Objective: Examine the formation of pectin-insulin nanoparticles and their blood glucose lowering properties.
Methods: The calcium pectinate nanoparticles were prepared by ionotropic gelation method, with alginate, sodium chloride or Tween 80 as additive. Their in vitro physicochemical, drug release and in vivo blood glucose lowering characteristics were evaluated.
Key findings: Spherical calcium pectinate-insulin nanoparticles were characterized by size, zeta potential, insulin content and insulin association efficiency of 348.4 ± 12.9 nm, -17.9 ± 0.8 mV, 8.4 ± 1.0% and 63.8 ± 7.4%, respectively. They released less than 25% insulin following 24 h in simulated intestinal medium and exhibited delayed blood glucose lowering effect in rats. Incorporation of solubilizer sodium chloride or Tween 80 into nanoparticles did not enhance blood glucose lowering capacity owing to sodium chloride reduced matrix insulin content and Tween 80 interacted with water and had its blood glucose dilution effect negated.

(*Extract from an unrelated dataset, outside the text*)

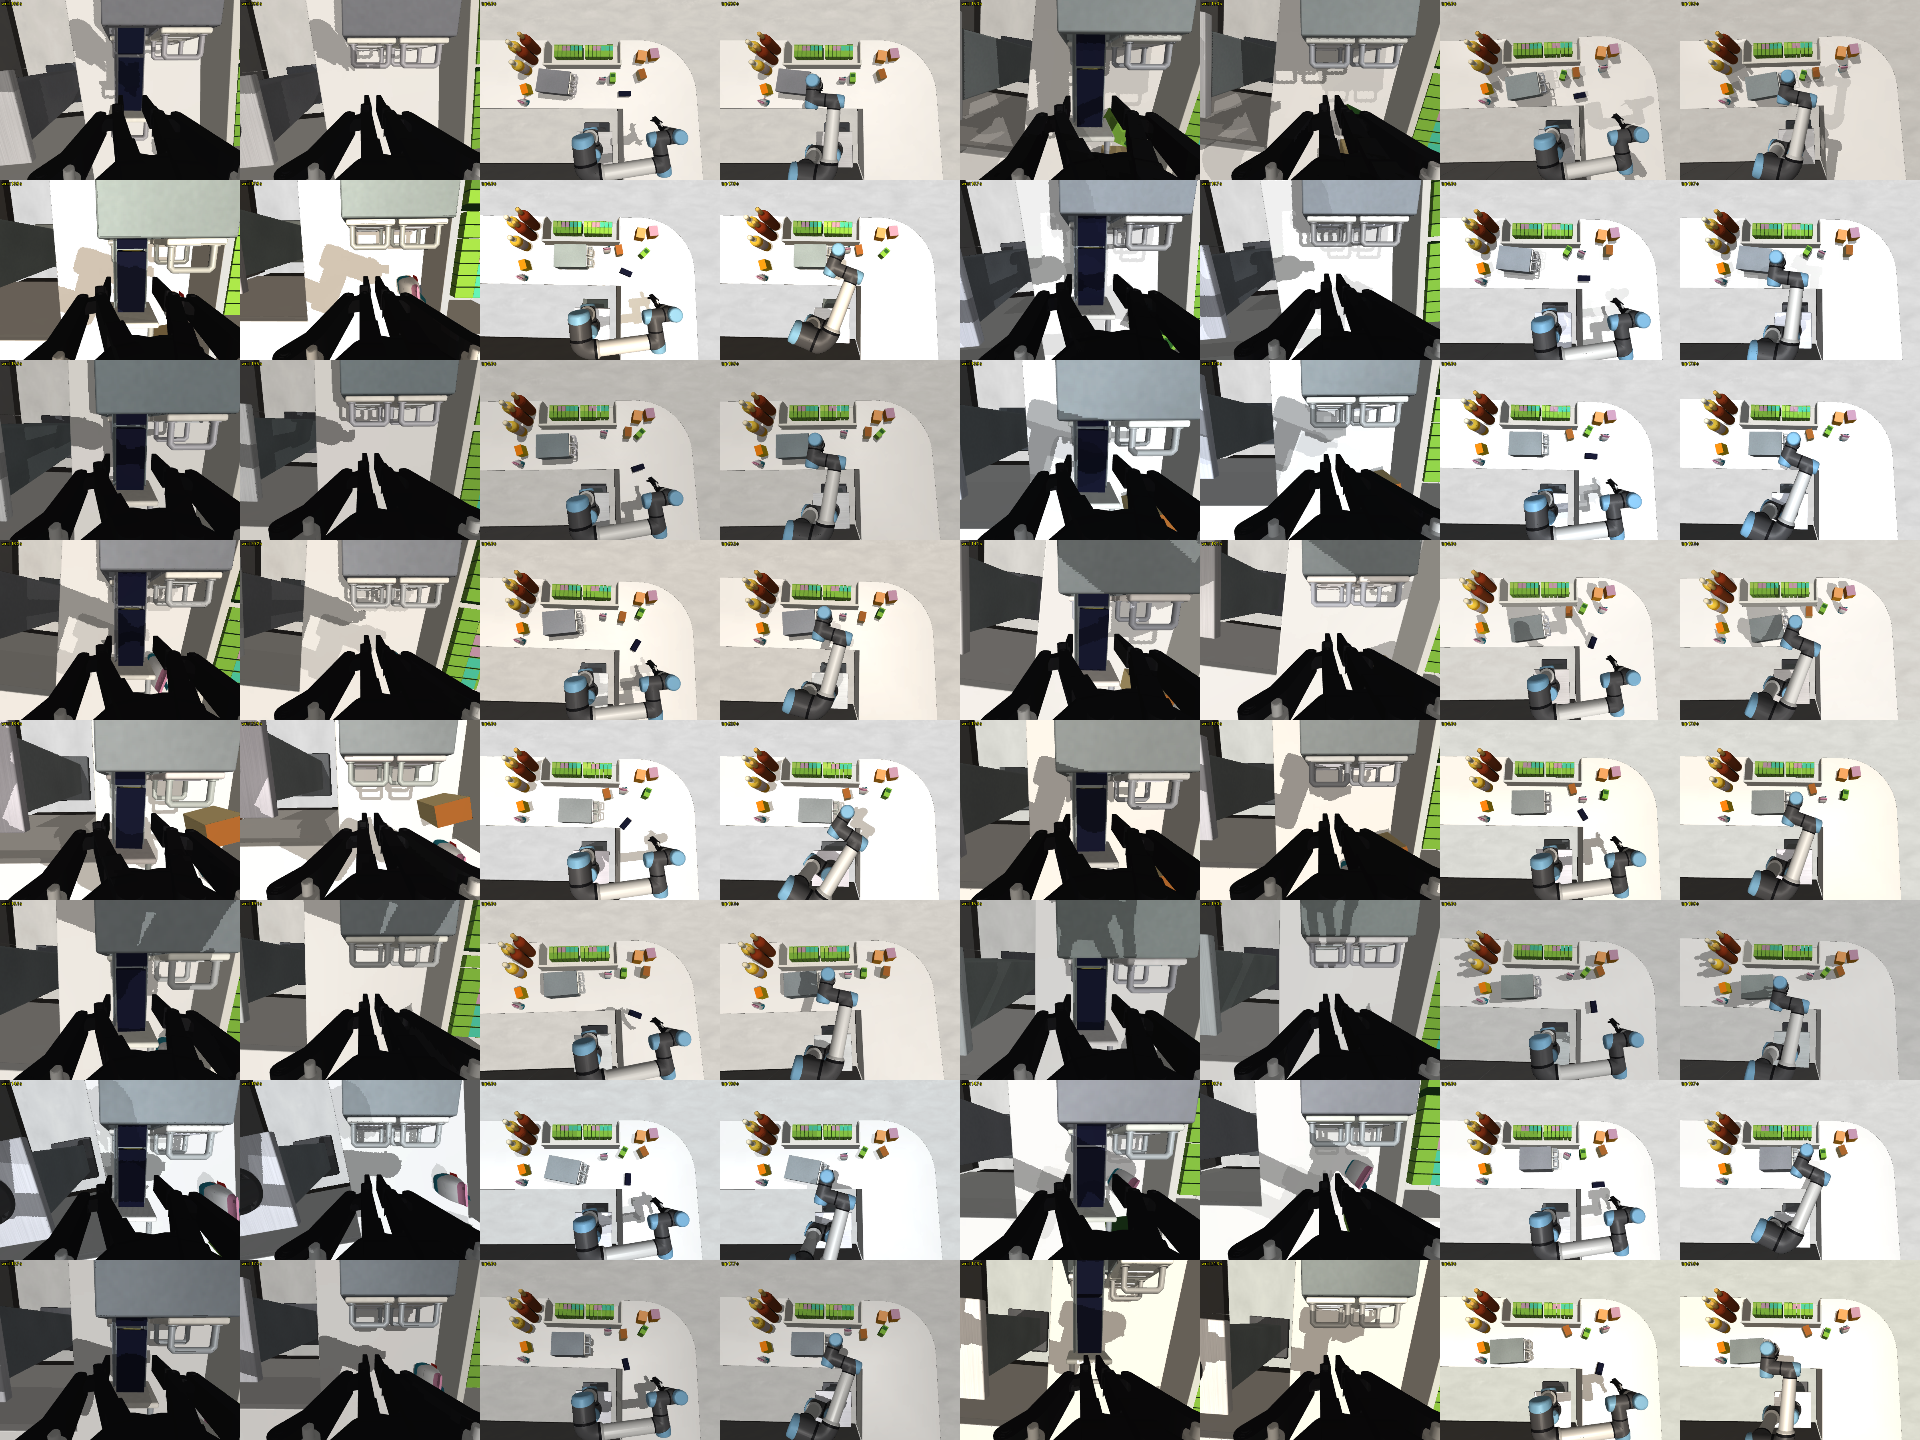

Combination of nanoparticles with alginate gel to allow prolonged intestinal residence and more insulin release did not enhance their blood glucose lowering capacity because of calcium alginate-cross-linked gel formation that could retard insulin release and migration into systemic circulation.
Conclusion: Physicochemical responses of additives in vivo affected blood glucose regulation property of pectin-insulin nanoparticles.
In oral insulin delivery, blood glucose profiles of a subject can be a function of complicated transfer of water and insulin between gastrointestinal and blood compartments.